Map 23: Lunar Mining Project

 

  Giving a new outlook to the flavor expanse of a Saltine cracker, Lunar Mining Project is one circular techbase hallway, and one small system of caves. Homogeny is abound, as 75% of the maps demons are hitscanners, and the entire thing is coated in dull brown. 

  The most interesting point of the map is the Arch-Vile in the courtyard that can attack you from the very start of the map. It’s an interesting setup to have it wandering outside, being able to target you through the many windows in the base, and is another powerful layer of pressure on the navigation. This is intensified by the fact that the only weapons powerful enough to handle it quickly are also outside, separated from the player by Red Doors. The whole area is optional, but is the only way to properly gear up for the multiple higher end threats. 

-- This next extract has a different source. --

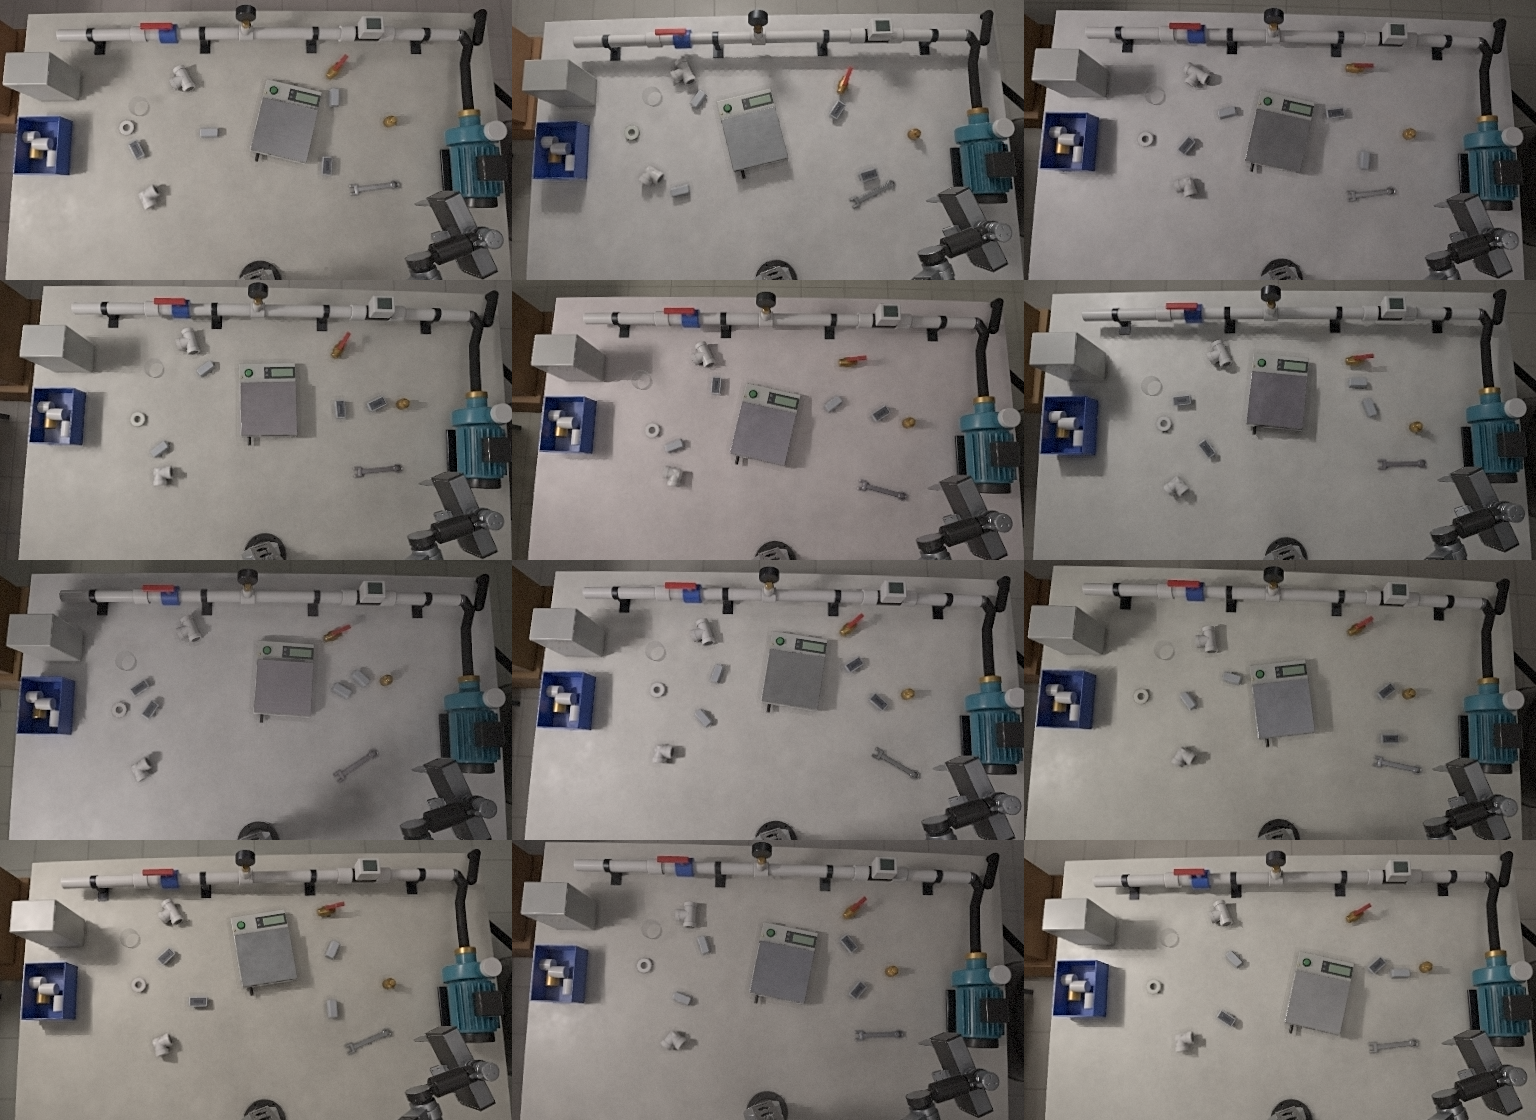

  This area is where the significance of the map ends. The rest is amateur barracks, amateur computer stations, amateur caves which I assume are what the neatly detailed residential space inhabitants were mining, and threat primarily based off of teleporting Revenants. With only a handful of Green Armors, the Chaingunners will have no issue chipping away at your health, and the huge amount of free roaming Lost Souls have access to you for what feels like the entire map.

  I will give credit where credit is due, the lighting through the courtyard’s windows is a nice touch, and the altar presenting the Invulnerability is on brand for the quirkiness of this mapset, everything else is either lifeless and arbitrary, or grinding against an average run. It is very easy to get stuck in the cave system if a demon stands in the way of one of the vertical shafts that Lunar Mining Project expects you to fall through, and there is neither an explosive weapon to clear out the otherwise unreachable blockage at this point in the map, nor a reason to return to the winding tunnels after you escape with the key. The whole final fight is the best note that a map like this could end on, stuffing the original loop with hitscanners and Revenants to make the push back to the exit more exciting. 

  “Bye Bye American Pie” feels like it just wasn’t replaced. While the other songs from the original id releases were at least shuffled into a map where they had a chance at having purpose, this one offers little to actually accommodate the track, and vice versa. 

  Above all, Lunar Mining Project is an exercise in boredom. It is a bland map that is over as soon as it starts. While it is structurally satisfying and lacks egregiousness, its worst crime is simply being uninteresting, which is damning in a set known for individuality.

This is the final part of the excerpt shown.